Еще на раннем этапе я познакомился с работой Каутского по истории социализма от Платона до анабаптистов и от анабаптистов до наших дней — несколько томов, переведенных на русский язык до революции[266]. Оказалось, что тема революционного вызова красной нитью проходит через всю историю на серьезном религиозном уровне.
С другой стороны, в Совке заложен глубочайший конформизм и воля к тому чтобы кушать, к тому чтобы жить, — жить здесь, жить хорошо. Это же либеральная идея. И всё это прикрыто диктатурой пролетариата.
Какой уж там пролетариат, какая диктатура? Я видел из своего окошка во дворе пролетариат. У нас во дворе был гараж, там копошились в комбинезонах работяги, шоферюги, и бабушка запугивала меня, что я буду одним из них, если я не совершу над собой «сверхусилие». Какая там диктатура пролетариата? Где мой дед — и где эти шоферюги? Его шофер Пискулин носил к нам ящики с икрой и виноградом. Этого Пискулина я никогда не воспринимал как представителя пролетариата, осуществляющего диктатуру, — даже когда я узнал, что его дети или внуки на кого-то выучились, что кто-то из них, может быть, даже стал дипломатом. Для меня это было неприятным парадоксом, что кухаркины дети кем-то стали.
Я не мог принять вызов в адрес существующего, в адрес Бытия, как связанный с социально левым, с низами, как связанный с социальной несправедливостью. Несправедливость положения раба, которого лишают свободы, не дают есть, для меня не было негативным аспектом сущего, серьезным или центральным аспектом сущего. Протест против сущего связан не с тем, что человеческая жизнь плохо устроена, а с чем-то гораздо более глубоким… с фундаментальной болью. С чем он связан, предстояло еще найти.
…Уже в начале 90-х, когда я стал различать два тренда, два потока в советском феномене и пришел к выводу, что можно еще как-то рассматривать как попутчиков Савинкова, Каляева, Сазонова, Нечаева, Троцкого, IV интернационал.
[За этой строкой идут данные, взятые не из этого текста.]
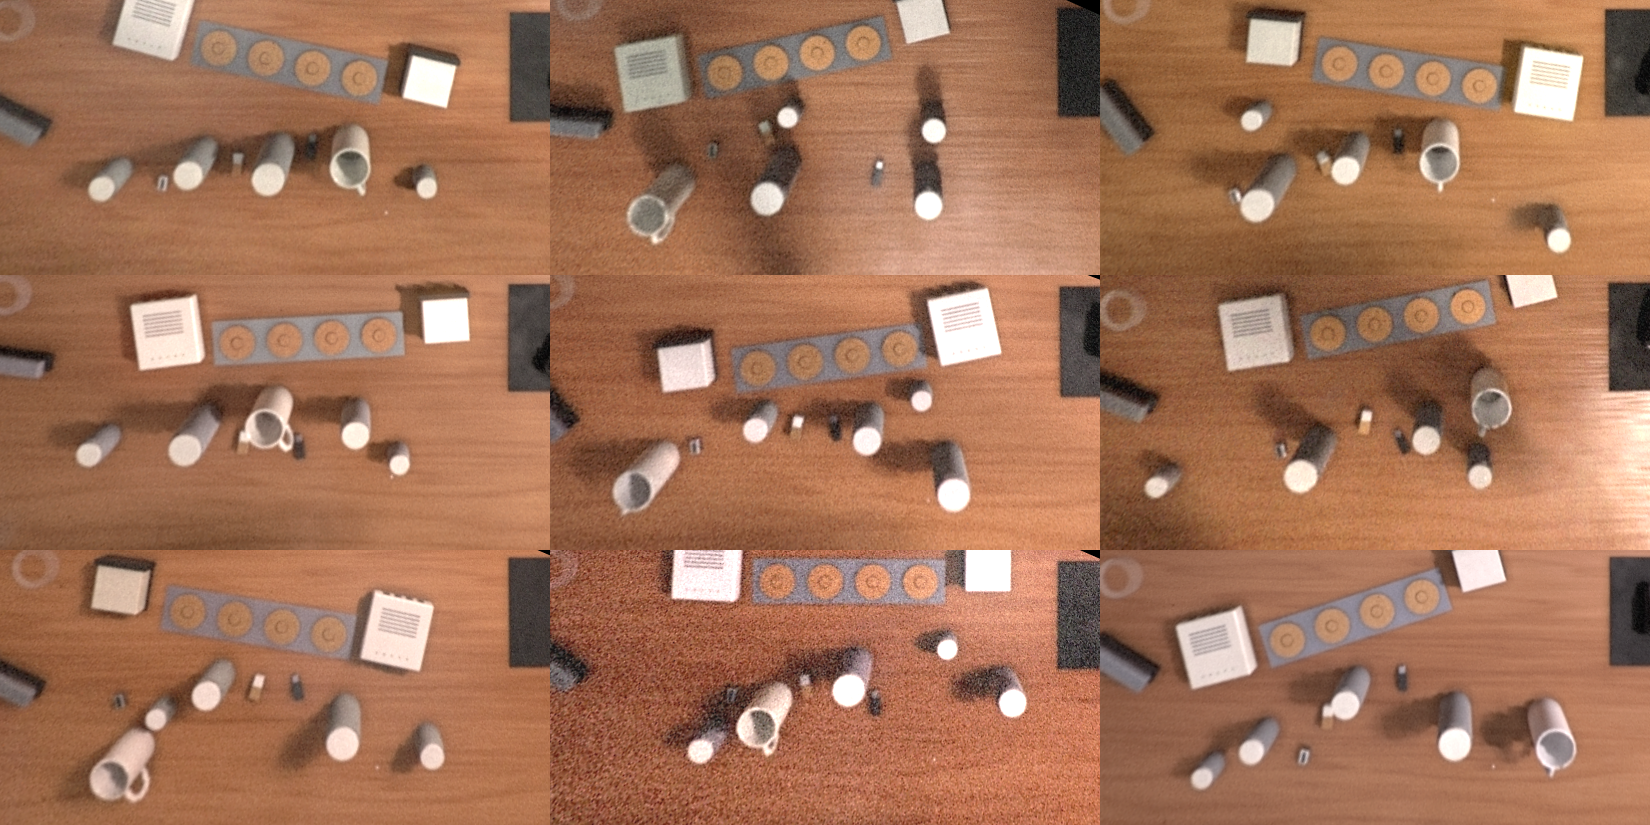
Они всё же оставили определенное политическое и идеологическое наследство.
Но дальше, когда Россия стала играть с советской темой, отказавшись от советского социального пакта с населением в пользу олигархической шкурности, когда она стала лицемерно муссировать своё советское прошлое до поражения в холодной войне, пришлось пересмотреть очень много и в этом направлении. Пришлось пересмотреть что-то и в отношении революционной традиции, в красной нити вызова, которая проходила через древность, Средние века, Возрождение, пришла к Робеспьеру, к якобинцам, потом перешла к Марксу.
В какой мере это не часть игры того Бытия, которое здесь генерирует, образует систему, являющуюся воплощением Бытия на уровне человечества? Ведь мы же не имеем прямого выхода на Бытие. У нас нет контакта с Бытием. Вместо прямого Бытия нам предъявлен социум, нечто, выступающее в качестве Рока, но в человеческом обличии, — механизмы неизбежности, осуществляемые людским аппаратом. У социума много измерений — семья, социальное положение, экономика. Всё это в сумме образует ткань неизбежности, ту органику, из которой берется коллективная судьба и индивидуальные судьбы.
Но это не Бытие, это тень Бытия.
Когда человеческий фактор встречается с реальным Бытием, то оно действует крайне деструктивно. Потому что встреча с Бытием — это как встреча бензина с огнем или сухого дерева с огнем.
Бытие действует на свои отражения, на вторичные свои проекции в виде человечества, в виде общества, как удар огня.
Поэтому контакт с Бытием сложный и опосредованный — через иерархию, аппарат власти, мистику и поповскую традицию, которая всегда является понтификатом, наведением мостов между отражением и оригиналом.
В конечном счете я понял, что Советский Союз был просто инструментом системы — не самым большим и серьезным, а вторичным. Вся революция в её пафосе, романтизме, в её молодой страсти является таким инструментом. Почему? Потому что она завязана на Бытие.
Горизонт любой революции онтологичен — он связан с Бытием, это коррекция Бытия, надежда на Бытие, взывание к Бытию, вера в потенции, которые содержатся в Бытии. Это вера в то, что Бытие есть Благо, пусть это Благо сейчас скрыто, но это Благо нужно из Бытия как-то вытащить. Это очень важно.